Bene, oggi è arrivata la mail e la prima frase è stata una stilettata:

Votre arrivée en France approche [che io pensavo fosse riflessivo pure in francese, ma pare di no...] e je vous annonce que je quitte mon poste...

Come!? Se ne va M.lle?! Prima di incontrare me!? Con tutto quel che c'è stato tra di noi!? Secondo me l'ipotesi più probabile è quella originaria: M.lle è un eufemismo per Zitella, anzi: Vecchia Zitella Inacidita ed è arrivata, ormai, all'età della pensione. Voi non sapete quanto ci stia soffrendo, davvero. Ad ogni modo, ci annuncia che al suo posto troveremo una anonima Caterina con doppia a neerlandese nel cognome (la chiameremo per questo Catte, come se fosse di Ravecca), già mi sta antipatica e già me la immagino come Franziska van Almsick o come C.C. Babcock: giovane, arrampicatrice, bella, insoddisfatta e cattiva. Ad ogni modo, devo contattarla in giornata, cercherò di scrivere una mail scostante...

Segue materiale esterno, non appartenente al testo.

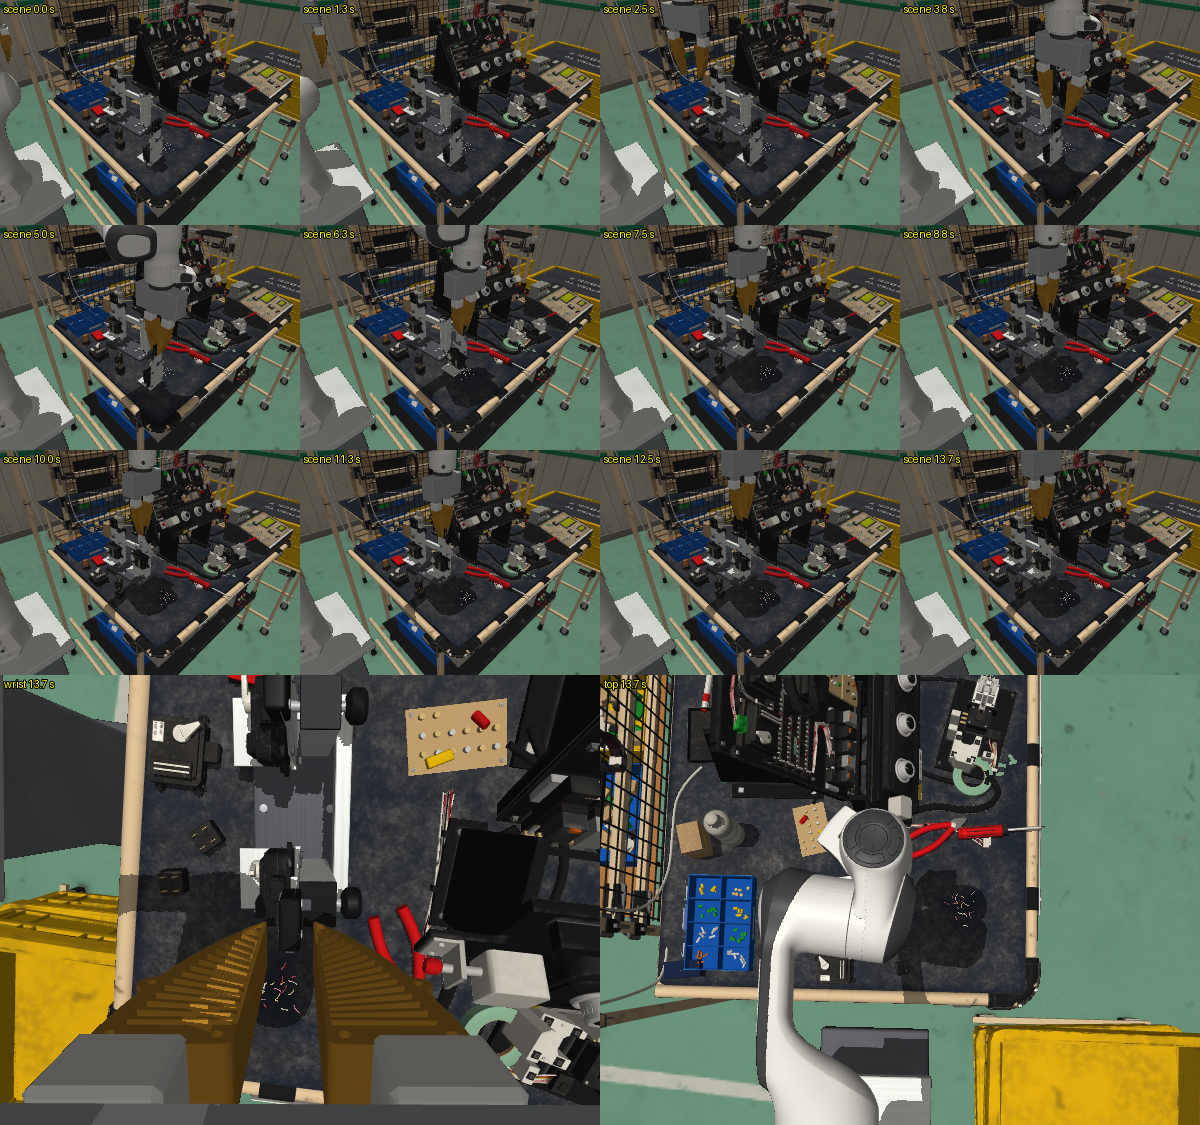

Ma se Mlle fosse stata licenziata perché hanno letto che con me è stata sgarbata? No, perché non potrei perdonarmelo...
8 luglio 2009
Ti odio e poi ti amo e poi ti odio e poi ti amo e poi: Suibhne e la burocrazia transalpina

Il mio rapporto con lo stato francese, nella figura del municipio di Parigi, sta iniziando sulle note delle reciproca diffidenza. Diciamoci la verità, siamo un po' simili, noi e l'amministrazione di laggiù: crediamo che il mondo sia stato creato per darci fastidio, ci consideriamo la miglior scelta possibile e proviamo un istintivo fastidio quando qualcuno ci rivolge la parola. Inoltre, come scoprirete presto, non amiamo rispondere alle mail. 

Ricorderete i problemi che avevano caratterizzato la domanda che mi porterà a Parigi tra un mese e mezzo, non sapete tutto quello che è successo dopo. Qualche giorno prima della pubblicazione delle graduatorie, mi arriva una mail lapidaria di una incaricata della mairie che si chiama come la strega cattiva dei Masters: manca un documento, monsieur, e se non ce lo invia entro pochissime ore la sua domanda sarà cassata. Brutalmente cassata, dico io. Nel panico chiamo Siena, dove una pigra dipendente fa il suo lavoro con solerzia e nel giro di poco mi arriva il documento che traduco e rinvio alla strega cattiva, la quale non mi risponde.

Niente, pare scomparsa e non risponde alle mail. Cerco in rete il numero di telefono, che non esiste, chiamo il ministero della ricerca che mi insulta e dice che ho sbagliato numero. Niente.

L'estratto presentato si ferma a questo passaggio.